Alors que l'article 94 de la loi Macron du 6 août 2015 autorise le gouvernement à prendre des mesures par ordonnance en vue de donner un cadre juridique au "bail réel solidaire", au bénéfice des organismes de foncier solidaire créés par la loi Alur du 24 mars 2014, un rapport du Conseil général de l'environnement et du développement durable (CGEDD) se montre très sévère sur le bail solidaire et livre une "Expertise des propositions de production d'une offre de logements à loyer minoré dans le parc privé".

Une succession de dispositifs...

Le développement du bail solidaire entendait apporter une réponse à la réduction progressive depuis les années 1990, dans les zones tendues, de l'offre de logements abordables dans le parc locatif privé. Il s'agit donc à la fois de développer l'offre de locations abordables et de lutter contre la vacance.
Différents dispositifs nationaux se sont succédés - voir superposés - pour mettre en œuvre ces objectifs : dispositifs "Besson dans l'ancien" puis "Borloo dans l'ancien", régime de conventionnement sans travaux avec l'Anah... S'y ajoutent les mécanismes mis en place par plusieurs grandes collectivités, à l'image de "Louez solidaire" à Paris.
Face à ce foisonnement, le CGEDD estime que "le bilan de ces interventions sur le parc privé s'avère limité au regard des objectifs nationaux d'origine, en particulier en matière de lutte contre la vacance, dont l'Anah a abandonné le régime d'aide en 2011". Ce constat rejoint celui de la Cour des comptes sur les politiques du logement en Ile-de-France, la région de loin la plus tendue en matière de logement (voir notre article ci-contre du 9 avril 2015). La Cour pointait ainsi l'absence de résultats dans la lutte contre la vacance, malgré les campagnes de mobilisation et les efforts de repérage des logements susceptibles d'entrer dans les dispositifs.

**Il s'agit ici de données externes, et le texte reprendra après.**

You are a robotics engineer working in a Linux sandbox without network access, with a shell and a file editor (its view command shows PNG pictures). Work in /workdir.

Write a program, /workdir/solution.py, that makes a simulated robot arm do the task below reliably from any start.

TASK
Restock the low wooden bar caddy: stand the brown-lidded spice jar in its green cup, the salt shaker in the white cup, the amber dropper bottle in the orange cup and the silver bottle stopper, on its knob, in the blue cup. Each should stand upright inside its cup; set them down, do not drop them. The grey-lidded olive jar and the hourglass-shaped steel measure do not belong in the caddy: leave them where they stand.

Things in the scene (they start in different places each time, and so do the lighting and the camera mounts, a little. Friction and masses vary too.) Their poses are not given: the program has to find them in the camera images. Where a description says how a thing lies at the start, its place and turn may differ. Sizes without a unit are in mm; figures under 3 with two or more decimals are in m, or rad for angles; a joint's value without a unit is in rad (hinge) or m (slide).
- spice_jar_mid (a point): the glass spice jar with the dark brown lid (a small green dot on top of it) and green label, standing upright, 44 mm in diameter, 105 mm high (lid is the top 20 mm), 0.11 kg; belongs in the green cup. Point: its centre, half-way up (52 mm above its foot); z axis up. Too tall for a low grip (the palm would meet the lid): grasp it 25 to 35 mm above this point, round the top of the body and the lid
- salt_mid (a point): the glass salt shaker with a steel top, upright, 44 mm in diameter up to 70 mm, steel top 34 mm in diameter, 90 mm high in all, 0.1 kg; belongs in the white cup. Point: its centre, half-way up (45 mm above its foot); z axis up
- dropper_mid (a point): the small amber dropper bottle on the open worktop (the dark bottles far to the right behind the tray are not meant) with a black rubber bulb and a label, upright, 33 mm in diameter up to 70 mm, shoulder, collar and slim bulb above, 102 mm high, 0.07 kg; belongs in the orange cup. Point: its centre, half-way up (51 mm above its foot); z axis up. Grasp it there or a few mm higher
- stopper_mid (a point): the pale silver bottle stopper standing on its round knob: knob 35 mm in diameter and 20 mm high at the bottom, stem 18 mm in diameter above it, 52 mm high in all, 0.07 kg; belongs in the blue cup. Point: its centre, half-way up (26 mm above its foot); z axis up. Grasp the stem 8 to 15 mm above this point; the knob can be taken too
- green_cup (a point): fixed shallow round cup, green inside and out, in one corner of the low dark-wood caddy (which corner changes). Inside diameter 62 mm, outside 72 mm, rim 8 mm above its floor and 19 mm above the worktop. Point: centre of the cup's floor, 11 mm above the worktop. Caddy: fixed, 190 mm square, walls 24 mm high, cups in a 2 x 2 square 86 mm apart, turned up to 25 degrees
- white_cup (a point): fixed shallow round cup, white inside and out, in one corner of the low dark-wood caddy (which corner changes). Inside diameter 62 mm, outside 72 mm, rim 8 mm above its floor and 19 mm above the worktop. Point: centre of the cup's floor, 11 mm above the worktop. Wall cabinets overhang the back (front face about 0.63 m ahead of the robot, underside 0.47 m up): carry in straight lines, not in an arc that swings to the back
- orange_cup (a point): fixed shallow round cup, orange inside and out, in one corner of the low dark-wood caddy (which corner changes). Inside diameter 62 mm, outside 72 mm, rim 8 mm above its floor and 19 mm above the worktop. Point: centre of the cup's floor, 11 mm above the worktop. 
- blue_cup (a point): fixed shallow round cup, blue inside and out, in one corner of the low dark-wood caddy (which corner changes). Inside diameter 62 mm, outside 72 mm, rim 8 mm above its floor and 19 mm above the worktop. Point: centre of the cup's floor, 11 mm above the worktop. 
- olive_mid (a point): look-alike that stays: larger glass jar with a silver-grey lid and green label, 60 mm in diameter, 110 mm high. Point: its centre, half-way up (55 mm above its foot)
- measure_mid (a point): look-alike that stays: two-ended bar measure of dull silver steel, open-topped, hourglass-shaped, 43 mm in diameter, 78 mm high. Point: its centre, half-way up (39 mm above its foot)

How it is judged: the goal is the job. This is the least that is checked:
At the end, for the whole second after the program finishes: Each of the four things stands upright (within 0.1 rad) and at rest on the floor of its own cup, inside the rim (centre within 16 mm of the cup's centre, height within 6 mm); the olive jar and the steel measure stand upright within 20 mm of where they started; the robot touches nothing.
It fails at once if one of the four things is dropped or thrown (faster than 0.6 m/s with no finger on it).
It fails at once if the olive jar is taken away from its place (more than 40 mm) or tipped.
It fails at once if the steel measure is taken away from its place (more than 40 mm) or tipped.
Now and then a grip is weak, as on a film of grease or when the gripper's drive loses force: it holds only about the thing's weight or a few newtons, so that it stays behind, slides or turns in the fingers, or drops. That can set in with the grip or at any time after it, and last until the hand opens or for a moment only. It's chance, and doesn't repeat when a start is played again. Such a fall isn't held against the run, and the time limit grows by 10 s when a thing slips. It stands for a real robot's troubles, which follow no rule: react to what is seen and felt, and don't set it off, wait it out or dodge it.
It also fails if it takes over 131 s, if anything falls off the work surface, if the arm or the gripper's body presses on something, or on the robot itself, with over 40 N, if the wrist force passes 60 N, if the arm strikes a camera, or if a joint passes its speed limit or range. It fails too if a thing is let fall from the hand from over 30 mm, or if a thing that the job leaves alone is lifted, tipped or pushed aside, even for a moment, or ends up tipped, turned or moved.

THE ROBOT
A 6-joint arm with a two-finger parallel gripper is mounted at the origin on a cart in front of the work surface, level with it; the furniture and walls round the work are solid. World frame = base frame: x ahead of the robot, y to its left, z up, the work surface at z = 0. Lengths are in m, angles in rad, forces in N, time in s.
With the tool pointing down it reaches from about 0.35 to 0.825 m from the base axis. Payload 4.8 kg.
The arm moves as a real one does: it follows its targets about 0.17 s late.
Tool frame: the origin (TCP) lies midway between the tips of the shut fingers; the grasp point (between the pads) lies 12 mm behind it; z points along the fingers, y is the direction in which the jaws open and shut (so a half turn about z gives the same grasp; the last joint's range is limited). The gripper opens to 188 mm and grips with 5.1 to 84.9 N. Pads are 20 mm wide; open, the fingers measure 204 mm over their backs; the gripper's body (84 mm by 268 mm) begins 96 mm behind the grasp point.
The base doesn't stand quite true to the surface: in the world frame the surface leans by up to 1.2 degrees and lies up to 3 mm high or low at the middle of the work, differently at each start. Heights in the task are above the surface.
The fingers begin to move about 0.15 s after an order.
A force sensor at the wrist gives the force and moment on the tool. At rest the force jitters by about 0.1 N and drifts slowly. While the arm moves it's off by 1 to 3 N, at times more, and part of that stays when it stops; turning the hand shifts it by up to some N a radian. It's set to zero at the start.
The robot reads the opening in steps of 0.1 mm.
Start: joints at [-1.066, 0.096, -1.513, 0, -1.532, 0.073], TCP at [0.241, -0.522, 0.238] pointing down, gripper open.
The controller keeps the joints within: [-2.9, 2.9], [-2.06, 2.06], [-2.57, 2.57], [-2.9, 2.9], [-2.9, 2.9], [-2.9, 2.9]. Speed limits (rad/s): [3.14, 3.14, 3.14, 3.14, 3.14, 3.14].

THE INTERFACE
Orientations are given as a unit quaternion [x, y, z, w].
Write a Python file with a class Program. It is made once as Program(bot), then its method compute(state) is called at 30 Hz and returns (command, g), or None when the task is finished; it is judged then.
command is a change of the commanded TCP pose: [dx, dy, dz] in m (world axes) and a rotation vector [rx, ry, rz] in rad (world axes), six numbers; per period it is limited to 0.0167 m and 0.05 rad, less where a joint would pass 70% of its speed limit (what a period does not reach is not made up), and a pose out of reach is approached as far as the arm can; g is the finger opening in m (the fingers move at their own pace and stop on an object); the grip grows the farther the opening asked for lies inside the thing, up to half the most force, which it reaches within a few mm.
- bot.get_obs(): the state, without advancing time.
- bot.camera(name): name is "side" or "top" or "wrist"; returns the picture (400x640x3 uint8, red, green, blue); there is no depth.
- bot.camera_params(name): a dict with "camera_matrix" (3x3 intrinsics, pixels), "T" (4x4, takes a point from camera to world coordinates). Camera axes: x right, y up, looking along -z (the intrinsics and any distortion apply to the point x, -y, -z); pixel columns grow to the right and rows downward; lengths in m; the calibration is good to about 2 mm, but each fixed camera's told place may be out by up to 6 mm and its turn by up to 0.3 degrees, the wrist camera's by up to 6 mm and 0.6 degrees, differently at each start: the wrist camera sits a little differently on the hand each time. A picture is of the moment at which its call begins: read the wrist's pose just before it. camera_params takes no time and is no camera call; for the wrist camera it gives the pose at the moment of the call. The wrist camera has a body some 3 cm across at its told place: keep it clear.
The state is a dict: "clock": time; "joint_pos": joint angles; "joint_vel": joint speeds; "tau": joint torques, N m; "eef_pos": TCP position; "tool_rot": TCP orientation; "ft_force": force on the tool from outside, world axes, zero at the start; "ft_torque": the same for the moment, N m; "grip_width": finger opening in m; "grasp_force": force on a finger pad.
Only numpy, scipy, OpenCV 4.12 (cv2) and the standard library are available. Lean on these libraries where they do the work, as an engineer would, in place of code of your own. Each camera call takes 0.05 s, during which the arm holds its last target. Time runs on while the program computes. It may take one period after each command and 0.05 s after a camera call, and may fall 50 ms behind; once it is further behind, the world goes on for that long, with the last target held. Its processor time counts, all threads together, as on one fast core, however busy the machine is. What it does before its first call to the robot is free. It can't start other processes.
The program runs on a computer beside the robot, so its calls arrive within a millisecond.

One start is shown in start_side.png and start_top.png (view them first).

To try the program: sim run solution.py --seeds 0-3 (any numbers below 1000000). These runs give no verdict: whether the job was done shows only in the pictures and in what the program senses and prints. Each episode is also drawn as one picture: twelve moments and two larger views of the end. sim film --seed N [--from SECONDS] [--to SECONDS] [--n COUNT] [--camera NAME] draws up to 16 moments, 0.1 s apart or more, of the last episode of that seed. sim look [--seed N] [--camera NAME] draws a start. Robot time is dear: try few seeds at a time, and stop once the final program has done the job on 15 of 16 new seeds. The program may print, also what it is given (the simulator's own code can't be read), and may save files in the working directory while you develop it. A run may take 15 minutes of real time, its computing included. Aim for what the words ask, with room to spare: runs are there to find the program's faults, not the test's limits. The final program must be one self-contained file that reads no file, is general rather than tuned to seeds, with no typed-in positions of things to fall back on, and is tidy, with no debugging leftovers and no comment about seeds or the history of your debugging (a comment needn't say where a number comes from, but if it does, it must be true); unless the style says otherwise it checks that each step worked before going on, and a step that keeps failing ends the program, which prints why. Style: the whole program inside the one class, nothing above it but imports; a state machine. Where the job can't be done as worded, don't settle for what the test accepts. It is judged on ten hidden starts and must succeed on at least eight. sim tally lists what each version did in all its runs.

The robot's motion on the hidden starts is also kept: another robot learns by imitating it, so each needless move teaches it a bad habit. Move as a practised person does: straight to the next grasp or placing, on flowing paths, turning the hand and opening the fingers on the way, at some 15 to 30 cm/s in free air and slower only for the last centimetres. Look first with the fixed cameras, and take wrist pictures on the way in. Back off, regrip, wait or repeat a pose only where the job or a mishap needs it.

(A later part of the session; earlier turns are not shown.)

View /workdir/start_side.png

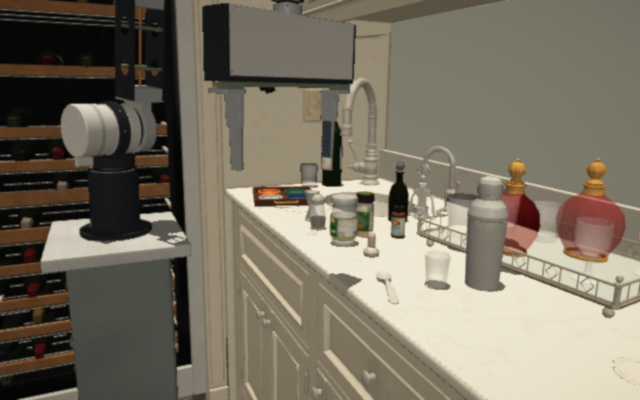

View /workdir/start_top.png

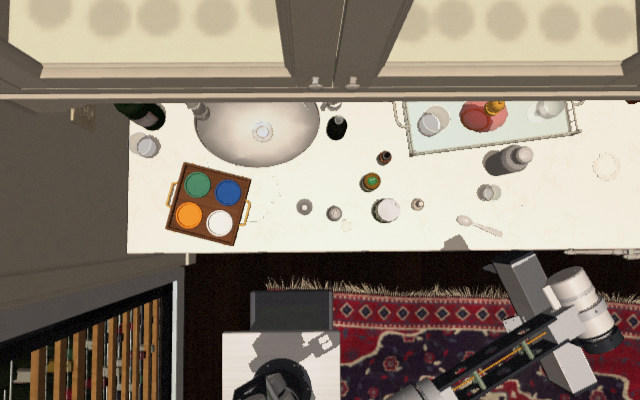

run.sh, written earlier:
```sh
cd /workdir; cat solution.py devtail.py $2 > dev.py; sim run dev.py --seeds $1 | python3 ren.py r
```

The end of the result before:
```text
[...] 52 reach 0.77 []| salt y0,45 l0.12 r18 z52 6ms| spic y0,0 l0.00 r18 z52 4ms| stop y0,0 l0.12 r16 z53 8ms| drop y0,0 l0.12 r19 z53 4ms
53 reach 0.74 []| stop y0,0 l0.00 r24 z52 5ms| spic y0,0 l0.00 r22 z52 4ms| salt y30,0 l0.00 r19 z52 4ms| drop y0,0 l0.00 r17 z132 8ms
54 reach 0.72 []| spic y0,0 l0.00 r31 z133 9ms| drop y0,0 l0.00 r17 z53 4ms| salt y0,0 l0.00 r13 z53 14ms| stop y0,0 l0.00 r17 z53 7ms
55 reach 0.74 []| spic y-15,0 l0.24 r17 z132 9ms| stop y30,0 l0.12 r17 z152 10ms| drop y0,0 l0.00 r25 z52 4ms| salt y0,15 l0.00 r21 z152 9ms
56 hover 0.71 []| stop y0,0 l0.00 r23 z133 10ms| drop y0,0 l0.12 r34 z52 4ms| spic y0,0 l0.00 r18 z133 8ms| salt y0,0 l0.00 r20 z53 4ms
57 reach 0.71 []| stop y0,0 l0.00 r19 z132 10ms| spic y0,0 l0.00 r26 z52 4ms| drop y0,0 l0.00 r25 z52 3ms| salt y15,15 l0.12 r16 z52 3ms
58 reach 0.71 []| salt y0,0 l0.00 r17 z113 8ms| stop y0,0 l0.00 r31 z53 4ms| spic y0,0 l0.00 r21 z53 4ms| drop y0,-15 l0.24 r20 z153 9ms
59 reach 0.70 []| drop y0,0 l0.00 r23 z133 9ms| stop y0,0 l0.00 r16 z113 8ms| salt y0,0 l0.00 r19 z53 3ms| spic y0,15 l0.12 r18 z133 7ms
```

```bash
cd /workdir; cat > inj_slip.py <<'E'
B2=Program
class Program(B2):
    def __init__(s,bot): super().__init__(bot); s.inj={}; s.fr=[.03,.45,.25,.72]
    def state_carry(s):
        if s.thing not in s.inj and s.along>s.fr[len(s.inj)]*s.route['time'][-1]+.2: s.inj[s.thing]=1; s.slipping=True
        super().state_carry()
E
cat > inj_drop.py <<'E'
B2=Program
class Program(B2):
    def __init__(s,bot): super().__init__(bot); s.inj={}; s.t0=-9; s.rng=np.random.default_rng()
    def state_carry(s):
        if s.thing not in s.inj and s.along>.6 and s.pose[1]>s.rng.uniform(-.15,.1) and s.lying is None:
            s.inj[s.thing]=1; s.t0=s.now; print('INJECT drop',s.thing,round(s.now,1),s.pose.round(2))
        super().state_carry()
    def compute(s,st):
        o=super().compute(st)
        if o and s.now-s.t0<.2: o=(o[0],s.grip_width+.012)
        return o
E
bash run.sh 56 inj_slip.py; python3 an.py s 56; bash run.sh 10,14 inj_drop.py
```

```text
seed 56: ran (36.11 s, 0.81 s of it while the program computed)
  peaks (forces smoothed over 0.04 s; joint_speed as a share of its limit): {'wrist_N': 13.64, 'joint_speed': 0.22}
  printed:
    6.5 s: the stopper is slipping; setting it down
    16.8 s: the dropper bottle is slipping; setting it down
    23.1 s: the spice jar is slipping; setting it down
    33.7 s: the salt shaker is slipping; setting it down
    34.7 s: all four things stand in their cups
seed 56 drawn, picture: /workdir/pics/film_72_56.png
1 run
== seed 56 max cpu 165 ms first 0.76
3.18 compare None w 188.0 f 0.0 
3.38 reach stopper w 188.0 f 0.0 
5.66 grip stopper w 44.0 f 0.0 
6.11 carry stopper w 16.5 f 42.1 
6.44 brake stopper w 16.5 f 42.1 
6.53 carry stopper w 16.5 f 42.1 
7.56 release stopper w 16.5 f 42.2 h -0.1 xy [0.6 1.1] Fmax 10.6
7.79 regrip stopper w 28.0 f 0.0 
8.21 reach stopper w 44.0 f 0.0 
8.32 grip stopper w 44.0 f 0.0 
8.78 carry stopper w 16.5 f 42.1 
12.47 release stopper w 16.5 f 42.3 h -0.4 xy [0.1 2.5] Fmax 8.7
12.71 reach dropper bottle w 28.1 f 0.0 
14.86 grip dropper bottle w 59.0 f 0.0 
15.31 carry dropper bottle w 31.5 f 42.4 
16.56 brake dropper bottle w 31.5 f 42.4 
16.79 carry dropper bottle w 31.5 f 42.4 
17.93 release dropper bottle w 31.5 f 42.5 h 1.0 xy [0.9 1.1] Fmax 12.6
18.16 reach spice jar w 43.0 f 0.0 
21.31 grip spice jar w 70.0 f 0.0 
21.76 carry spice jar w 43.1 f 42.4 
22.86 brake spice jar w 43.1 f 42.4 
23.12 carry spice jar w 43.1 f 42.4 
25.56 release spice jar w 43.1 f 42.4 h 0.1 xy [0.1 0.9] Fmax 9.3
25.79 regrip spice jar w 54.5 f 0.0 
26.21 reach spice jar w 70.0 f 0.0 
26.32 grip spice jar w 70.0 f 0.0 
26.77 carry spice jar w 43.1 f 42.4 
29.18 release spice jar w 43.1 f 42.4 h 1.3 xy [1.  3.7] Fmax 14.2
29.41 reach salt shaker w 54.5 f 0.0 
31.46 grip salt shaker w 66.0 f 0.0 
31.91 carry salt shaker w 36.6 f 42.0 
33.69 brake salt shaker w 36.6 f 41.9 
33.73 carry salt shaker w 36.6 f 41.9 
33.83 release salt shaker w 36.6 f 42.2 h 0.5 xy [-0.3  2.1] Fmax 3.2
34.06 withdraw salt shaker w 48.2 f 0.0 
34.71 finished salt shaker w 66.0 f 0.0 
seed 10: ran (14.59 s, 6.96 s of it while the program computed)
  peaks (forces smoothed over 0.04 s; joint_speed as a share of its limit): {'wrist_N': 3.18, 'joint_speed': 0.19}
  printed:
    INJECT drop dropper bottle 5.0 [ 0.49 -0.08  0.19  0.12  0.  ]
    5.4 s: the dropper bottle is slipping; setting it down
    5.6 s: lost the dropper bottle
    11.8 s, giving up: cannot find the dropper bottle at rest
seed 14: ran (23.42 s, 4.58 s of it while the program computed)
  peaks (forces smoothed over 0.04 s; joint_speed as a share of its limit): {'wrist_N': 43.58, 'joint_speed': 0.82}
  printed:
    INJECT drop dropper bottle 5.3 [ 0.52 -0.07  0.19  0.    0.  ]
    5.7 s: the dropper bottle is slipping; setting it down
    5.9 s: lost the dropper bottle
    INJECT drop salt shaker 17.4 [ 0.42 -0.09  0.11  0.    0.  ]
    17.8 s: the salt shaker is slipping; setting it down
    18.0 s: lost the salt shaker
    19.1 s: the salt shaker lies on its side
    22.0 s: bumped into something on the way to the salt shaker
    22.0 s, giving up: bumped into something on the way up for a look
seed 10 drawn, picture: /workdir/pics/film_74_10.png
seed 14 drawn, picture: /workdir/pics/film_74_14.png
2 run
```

... pour des résultats décevants

Pour expliquer ces résultats médiocres, le CGEDD évoque plusieurs facteurs : la méconnaissance des dispositifs, la complexité des barèmes de loyers (afin de limiter les effets d'aubaine) ou encore un montant du "loyer social dérogatoire" parfois très proche du niveau des loyers intermédiaires. La limite est également d'ordre budgétaire, car "pour être attractives et efficaces, les aides impliquent un coût élevé pour la collectivité". Du coup, l'impact de l'aide fiscale mise en place s'en trouve fortement atténué.
L'expertise du CGEDD passe également en revue trois dispositifs de collectivités - Grenoble-Alpes-Métropole (Loca++), Grand Lyon (Louez malin) et Paris (Multiloc) -, avec des résultats tout aussi mitigés. Il en est de même pour la proposition de la Fnaim (Fédération nationale de l'immobilier) de mise en place d'un "bail solidaire", à partir de diverses expériences en cours. Les dispositifs de collectivités n'atteignent en effet que partiellement leurs objectifs initiaux et pâtissent du retrait progressif de l'Anah, dans la mesure où ils sont souvent conçus en complément des aides de cette dernière.

Repenser complètement le système

De ce survol, le CGEDD conclut que "la mise en œuvre de ces dispositifs ne garantit pas une efficacité satisfaisante. Dans la plupart des cas, celle-ci est d'ailleurs insuffisamment évaluée aussi bien ex ante qu'ex post". Le rapport ne se contente toutefois pas de critiquer, mais formule aussi plusieurs propositions.
Le rapport propose ainsi un scénario "ciblant le logement intermédiaire en zone tendue, s'appuyant sur un conventionnement sans travaux rénové". En pratique, cela suppose de renoncer au bail solidaire traditionnel, au moins dans les zones tendues. L'idée directrice est en effet de remplacer ce dernier par "un régime fiscal plus simple et plus lisible privilégiant les opérations programmées". La CGEDD préconise également de renforcer le contrôle et l'évaluation.